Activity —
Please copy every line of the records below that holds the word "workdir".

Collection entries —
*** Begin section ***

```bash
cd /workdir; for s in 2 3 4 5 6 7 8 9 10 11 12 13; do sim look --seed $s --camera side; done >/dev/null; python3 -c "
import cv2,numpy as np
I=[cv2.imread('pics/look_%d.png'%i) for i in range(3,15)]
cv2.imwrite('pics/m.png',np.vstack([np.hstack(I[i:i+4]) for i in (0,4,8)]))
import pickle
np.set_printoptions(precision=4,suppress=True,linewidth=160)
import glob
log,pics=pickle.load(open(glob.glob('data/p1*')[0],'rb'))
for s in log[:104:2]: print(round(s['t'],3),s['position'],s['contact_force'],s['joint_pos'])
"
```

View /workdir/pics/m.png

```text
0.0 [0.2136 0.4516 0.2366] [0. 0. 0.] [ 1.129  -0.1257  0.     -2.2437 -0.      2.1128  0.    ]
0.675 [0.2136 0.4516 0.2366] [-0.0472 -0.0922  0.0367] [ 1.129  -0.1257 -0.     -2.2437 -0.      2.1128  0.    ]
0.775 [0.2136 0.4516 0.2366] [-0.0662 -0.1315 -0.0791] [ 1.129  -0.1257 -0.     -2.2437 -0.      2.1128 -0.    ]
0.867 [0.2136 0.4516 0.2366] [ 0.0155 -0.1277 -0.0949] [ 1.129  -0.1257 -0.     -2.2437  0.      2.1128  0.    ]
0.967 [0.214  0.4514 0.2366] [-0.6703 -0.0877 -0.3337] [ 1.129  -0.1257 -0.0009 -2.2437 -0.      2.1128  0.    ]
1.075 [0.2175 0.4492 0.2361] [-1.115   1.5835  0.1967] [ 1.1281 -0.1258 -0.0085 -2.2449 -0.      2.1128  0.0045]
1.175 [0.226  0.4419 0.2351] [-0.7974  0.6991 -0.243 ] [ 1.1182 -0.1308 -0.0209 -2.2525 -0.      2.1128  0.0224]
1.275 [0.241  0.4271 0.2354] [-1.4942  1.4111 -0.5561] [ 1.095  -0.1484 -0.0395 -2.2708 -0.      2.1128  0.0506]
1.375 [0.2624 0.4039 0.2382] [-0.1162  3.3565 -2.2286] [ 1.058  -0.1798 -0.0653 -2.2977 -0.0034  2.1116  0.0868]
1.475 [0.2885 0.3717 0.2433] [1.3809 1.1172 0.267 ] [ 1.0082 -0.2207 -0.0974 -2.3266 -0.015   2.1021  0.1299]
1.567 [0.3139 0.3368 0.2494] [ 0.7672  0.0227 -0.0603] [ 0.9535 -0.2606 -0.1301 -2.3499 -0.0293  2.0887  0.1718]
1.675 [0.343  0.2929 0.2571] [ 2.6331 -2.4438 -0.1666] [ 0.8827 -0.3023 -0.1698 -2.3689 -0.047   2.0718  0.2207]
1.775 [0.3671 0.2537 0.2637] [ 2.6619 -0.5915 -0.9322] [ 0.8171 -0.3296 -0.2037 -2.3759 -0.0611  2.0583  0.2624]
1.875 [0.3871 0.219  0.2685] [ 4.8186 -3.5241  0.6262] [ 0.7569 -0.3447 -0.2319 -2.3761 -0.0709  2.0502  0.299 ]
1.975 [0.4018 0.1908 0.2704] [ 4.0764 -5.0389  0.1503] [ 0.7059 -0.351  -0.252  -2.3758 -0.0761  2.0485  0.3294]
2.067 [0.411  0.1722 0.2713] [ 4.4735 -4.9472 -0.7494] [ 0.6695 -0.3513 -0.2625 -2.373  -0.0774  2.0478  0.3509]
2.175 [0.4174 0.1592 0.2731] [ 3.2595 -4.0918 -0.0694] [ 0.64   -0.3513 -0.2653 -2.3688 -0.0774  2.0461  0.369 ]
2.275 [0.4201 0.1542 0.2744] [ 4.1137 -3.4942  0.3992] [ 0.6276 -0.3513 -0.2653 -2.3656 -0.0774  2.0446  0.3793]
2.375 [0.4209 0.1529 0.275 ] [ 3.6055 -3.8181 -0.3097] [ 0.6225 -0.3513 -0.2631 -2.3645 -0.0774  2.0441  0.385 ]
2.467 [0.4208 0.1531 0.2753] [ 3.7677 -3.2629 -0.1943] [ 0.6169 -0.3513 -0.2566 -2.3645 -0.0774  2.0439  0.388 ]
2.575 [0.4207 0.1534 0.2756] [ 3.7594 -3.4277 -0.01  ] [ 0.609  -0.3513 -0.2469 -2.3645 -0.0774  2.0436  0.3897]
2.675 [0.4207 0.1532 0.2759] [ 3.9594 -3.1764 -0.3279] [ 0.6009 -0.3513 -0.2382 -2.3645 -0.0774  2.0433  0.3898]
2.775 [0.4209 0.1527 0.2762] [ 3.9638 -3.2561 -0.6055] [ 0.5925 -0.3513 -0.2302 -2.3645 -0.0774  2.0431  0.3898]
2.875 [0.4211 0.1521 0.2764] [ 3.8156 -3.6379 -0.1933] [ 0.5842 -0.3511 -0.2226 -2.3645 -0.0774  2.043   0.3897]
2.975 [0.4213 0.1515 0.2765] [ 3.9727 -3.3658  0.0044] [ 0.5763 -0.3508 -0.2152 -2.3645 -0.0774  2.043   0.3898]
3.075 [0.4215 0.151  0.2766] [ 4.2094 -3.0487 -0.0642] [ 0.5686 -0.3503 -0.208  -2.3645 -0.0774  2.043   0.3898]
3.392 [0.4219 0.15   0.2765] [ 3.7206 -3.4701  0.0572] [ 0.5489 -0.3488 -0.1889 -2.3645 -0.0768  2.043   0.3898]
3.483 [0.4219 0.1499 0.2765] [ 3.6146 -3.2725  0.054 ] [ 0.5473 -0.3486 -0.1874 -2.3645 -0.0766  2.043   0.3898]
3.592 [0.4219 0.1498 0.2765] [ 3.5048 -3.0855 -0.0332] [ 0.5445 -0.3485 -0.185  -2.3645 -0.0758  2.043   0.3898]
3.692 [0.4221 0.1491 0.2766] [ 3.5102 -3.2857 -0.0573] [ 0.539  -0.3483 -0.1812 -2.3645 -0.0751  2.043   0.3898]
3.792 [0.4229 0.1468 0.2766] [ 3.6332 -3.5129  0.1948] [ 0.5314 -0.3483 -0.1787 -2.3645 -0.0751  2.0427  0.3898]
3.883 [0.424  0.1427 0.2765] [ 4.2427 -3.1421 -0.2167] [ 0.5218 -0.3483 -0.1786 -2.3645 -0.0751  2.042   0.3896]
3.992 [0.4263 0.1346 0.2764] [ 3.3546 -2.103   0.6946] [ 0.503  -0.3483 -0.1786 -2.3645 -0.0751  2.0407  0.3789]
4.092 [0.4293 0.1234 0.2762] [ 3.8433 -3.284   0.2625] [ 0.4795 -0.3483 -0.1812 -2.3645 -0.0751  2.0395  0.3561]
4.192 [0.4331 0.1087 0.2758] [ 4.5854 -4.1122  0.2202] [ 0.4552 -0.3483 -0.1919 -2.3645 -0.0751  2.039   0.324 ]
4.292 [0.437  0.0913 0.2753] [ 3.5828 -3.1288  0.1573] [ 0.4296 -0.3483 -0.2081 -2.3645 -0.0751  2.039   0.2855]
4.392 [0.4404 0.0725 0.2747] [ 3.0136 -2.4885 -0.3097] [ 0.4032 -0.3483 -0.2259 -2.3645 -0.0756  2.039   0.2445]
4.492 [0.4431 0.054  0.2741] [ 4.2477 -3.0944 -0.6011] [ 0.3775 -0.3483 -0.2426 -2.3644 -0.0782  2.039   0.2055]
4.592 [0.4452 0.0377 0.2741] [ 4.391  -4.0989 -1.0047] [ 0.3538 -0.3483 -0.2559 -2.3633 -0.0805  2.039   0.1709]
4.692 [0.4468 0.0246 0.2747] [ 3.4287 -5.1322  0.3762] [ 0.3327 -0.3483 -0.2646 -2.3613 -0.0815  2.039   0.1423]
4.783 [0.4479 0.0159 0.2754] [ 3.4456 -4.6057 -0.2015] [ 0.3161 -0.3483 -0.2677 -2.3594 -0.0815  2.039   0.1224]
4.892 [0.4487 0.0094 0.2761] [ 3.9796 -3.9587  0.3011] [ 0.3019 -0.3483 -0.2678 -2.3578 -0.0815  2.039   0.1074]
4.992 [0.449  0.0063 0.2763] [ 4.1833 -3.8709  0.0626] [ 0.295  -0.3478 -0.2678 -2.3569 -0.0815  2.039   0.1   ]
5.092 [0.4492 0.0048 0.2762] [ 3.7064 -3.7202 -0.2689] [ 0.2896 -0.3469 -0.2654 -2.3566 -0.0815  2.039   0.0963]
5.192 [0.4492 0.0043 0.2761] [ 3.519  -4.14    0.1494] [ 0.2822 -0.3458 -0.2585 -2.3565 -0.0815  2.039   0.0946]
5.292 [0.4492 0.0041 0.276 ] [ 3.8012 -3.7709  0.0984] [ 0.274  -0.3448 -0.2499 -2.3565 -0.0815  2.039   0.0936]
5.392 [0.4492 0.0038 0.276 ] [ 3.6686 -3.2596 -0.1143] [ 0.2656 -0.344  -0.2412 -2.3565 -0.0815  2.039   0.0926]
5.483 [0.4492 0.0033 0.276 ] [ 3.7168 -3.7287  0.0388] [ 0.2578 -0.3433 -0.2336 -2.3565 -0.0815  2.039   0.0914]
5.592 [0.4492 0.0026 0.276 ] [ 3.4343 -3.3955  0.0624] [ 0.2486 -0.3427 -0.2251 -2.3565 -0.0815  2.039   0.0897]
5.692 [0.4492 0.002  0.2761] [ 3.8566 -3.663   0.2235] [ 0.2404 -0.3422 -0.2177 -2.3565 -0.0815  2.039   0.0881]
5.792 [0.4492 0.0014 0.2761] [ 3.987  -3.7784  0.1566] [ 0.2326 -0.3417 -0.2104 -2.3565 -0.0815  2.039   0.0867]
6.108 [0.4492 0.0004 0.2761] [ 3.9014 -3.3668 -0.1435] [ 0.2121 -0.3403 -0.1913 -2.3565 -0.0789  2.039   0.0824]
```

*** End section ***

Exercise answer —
cd /workdir; for s in 2 3 4 5 6 7 8 9 10 11 12 13; do sim look --seed $s --camera side; done >/dev/null; python3 -c "
View /workdir/pics/m.png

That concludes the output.